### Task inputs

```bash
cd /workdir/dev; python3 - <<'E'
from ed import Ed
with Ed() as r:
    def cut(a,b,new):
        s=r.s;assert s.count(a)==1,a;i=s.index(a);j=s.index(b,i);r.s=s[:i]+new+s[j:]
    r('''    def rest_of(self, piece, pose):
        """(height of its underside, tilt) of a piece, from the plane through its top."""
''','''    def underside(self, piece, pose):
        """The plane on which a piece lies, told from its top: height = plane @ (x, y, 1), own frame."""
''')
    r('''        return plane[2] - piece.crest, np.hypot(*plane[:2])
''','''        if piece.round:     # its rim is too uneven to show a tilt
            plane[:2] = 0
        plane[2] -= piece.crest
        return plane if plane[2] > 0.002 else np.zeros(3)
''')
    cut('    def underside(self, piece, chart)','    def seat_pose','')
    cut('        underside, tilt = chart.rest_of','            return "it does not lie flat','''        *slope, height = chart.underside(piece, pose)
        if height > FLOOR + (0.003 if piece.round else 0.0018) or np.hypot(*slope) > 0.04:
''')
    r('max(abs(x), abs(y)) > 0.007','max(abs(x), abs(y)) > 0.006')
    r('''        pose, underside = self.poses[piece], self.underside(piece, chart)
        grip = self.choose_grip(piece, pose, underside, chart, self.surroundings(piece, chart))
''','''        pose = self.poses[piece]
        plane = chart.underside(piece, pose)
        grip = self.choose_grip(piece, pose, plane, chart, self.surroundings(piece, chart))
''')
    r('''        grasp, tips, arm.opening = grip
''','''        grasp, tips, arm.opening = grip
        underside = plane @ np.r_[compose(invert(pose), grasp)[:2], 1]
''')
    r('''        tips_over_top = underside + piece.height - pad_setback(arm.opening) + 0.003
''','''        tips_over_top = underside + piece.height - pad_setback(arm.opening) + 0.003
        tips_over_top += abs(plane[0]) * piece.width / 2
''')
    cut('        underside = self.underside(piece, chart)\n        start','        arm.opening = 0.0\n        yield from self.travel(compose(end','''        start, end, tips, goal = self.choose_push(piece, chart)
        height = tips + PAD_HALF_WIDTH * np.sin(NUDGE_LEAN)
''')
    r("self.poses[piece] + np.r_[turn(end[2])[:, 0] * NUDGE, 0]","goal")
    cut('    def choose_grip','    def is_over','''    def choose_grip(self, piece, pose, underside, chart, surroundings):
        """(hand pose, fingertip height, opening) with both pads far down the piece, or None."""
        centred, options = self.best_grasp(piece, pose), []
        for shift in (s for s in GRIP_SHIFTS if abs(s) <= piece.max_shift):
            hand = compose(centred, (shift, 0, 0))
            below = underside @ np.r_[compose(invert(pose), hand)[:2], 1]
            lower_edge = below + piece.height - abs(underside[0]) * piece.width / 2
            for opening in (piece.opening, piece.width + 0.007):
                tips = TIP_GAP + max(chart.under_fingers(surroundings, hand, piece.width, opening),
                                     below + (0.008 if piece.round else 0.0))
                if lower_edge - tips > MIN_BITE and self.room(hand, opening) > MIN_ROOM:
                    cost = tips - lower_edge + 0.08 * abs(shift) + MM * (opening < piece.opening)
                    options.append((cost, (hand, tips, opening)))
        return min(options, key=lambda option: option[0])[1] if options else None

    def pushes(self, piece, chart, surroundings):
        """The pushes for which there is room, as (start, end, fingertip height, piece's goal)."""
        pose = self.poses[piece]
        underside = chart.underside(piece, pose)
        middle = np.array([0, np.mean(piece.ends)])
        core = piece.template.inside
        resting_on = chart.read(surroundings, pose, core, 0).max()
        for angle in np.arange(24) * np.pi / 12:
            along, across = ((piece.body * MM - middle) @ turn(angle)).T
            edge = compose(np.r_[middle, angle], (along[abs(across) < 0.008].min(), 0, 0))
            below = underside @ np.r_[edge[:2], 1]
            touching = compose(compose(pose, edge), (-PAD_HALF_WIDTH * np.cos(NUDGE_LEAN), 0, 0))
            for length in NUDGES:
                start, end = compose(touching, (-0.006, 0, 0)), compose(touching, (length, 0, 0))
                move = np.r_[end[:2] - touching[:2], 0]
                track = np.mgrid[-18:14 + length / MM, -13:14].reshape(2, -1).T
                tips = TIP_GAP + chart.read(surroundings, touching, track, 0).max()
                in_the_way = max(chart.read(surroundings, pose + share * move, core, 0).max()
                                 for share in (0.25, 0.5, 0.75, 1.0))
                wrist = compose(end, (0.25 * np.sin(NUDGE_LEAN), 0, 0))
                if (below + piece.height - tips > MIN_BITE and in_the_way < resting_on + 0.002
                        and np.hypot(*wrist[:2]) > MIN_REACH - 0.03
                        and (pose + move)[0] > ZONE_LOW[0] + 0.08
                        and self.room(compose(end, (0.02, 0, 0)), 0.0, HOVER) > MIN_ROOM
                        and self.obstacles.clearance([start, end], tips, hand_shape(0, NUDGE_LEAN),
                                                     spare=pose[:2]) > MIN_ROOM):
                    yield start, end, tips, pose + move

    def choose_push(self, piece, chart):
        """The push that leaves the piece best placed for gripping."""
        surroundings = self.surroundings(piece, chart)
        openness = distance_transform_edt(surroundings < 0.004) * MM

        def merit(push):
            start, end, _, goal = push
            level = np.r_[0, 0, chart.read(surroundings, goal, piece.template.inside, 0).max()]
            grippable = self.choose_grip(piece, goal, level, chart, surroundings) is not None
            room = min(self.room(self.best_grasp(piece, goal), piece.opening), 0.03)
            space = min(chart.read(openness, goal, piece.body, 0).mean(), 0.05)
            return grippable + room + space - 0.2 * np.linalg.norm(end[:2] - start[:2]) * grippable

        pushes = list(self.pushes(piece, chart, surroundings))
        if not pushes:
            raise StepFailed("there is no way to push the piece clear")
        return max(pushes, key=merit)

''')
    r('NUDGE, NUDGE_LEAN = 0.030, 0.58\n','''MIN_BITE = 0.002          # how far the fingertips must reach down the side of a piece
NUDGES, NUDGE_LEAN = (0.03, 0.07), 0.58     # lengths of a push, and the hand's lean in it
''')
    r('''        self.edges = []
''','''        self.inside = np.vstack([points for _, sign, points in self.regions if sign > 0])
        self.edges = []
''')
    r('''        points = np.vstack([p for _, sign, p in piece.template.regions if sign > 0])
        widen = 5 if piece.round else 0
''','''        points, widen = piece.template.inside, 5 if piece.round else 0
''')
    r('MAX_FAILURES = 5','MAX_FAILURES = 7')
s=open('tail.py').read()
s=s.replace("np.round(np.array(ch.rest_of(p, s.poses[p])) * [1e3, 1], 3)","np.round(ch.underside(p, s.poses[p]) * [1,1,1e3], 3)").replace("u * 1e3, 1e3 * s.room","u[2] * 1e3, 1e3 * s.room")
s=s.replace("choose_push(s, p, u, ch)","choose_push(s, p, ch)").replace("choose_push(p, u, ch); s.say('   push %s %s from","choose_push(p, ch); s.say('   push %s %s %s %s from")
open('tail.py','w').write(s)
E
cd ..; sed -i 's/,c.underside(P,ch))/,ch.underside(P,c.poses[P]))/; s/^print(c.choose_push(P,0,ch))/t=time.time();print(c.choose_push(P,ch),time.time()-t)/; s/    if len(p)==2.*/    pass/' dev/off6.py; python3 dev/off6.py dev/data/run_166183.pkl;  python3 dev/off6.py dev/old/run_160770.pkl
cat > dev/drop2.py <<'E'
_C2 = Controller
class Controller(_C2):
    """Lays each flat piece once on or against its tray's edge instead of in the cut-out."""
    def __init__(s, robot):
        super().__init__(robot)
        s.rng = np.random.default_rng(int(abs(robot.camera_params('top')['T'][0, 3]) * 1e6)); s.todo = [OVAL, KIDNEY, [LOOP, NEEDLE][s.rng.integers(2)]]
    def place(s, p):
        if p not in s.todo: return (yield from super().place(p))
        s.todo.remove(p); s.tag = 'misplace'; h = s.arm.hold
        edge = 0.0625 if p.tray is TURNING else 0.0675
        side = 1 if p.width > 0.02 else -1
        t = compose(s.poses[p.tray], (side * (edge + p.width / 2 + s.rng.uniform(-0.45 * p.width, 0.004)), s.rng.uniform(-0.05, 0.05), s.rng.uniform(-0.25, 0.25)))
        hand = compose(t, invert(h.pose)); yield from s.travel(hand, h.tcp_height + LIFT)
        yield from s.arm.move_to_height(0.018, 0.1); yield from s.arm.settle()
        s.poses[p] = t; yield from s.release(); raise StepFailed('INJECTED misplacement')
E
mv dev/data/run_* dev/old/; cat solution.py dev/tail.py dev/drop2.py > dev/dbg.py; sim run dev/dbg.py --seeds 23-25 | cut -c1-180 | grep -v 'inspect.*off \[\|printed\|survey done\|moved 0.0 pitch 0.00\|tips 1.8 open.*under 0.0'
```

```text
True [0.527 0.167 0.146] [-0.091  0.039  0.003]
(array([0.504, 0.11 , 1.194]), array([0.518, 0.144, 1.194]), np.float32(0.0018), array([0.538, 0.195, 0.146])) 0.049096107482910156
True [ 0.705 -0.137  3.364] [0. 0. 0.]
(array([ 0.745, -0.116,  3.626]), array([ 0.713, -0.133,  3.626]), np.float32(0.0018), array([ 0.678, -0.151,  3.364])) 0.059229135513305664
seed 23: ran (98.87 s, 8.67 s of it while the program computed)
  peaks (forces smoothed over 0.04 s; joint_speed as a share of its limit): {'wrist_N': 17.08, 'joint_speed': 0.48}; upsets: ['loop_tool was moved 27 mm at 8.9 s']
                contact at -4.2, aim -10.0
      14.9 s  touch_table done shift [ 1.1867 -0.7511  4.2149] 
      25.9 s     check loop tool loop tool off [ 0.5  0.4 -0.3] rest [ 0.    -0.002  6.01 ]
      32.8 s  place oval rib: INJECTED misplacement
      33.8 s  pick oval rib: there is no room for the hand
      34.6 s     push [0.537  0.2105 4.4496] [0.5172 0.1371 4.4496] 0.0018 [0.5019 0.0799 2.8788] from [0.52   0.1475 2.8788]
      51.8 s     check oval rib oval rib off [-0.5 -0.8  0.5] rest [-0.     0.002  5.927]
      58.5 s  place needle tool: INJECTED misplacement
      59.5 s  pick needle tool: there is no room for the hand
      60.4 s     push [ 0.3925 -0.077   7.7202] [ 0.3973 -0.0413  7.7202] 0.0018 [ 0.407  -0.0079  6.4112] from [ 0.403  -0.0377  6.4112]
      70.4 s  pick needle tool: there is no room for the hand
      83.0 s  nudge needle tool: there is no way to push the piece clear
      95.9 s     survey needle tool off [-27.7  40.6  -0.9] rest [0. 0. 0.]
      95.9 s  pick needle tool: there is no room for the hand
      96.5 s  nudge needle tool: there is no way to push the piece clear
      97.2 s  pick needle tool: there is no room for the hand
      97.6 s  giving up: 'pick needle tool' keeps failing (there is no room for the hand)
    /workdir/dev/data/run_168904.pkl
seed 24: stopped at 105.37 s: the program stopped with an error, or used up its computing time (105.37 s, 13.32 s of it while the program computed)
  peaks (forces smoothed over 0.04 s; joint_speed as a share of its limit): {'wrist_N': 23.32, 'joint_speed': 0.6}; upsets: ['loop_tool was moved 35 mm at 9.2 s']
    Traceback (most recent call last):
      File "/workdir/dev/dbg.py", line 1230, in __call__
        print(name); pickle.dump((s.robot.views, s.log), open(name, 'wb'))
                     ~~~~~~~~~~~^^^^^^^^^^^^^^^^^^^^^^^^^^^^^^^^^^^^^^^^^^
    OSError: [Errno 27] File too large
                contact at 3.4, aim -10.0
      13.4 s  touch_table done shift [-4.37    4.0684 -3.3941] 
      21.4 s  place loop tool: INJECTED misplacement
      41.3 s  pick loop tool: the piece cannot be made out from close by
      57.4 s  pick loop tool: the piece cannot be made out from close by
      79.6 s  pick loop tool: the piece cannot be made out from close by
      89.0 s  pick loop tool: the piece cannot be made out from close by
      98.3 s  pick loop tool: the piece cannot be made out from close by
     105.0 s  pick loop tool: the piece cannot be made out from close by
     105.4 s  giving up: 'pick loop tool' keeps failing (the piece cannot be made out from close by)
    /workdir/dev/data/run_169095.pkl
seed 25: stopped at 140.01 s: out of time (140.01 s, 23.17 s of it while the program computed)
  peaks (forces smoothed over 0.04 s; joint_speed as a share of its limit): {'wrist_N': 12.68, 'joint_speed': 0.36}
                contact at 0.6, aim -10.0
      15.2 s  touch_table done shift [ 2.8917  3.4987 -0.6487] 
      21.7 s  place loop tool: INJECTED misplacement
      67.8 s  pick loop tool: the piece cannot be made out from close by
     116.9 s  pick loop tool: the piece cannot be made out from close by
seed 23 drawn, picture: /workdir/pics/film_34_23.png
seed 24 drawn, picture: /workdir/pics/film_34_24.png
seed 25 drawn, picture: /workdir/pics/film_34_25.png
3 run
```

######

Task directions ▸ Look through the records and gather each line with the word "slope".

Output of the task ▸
    cut('        underside, tilt = chart.rest_of','            return "it does not lie flat','''        *slope, height = chart.underside(piece, pose)
        if height > FLOOR + (0.003 if piece.round else 0.0018) or np.hypot(*slope) > 0.04:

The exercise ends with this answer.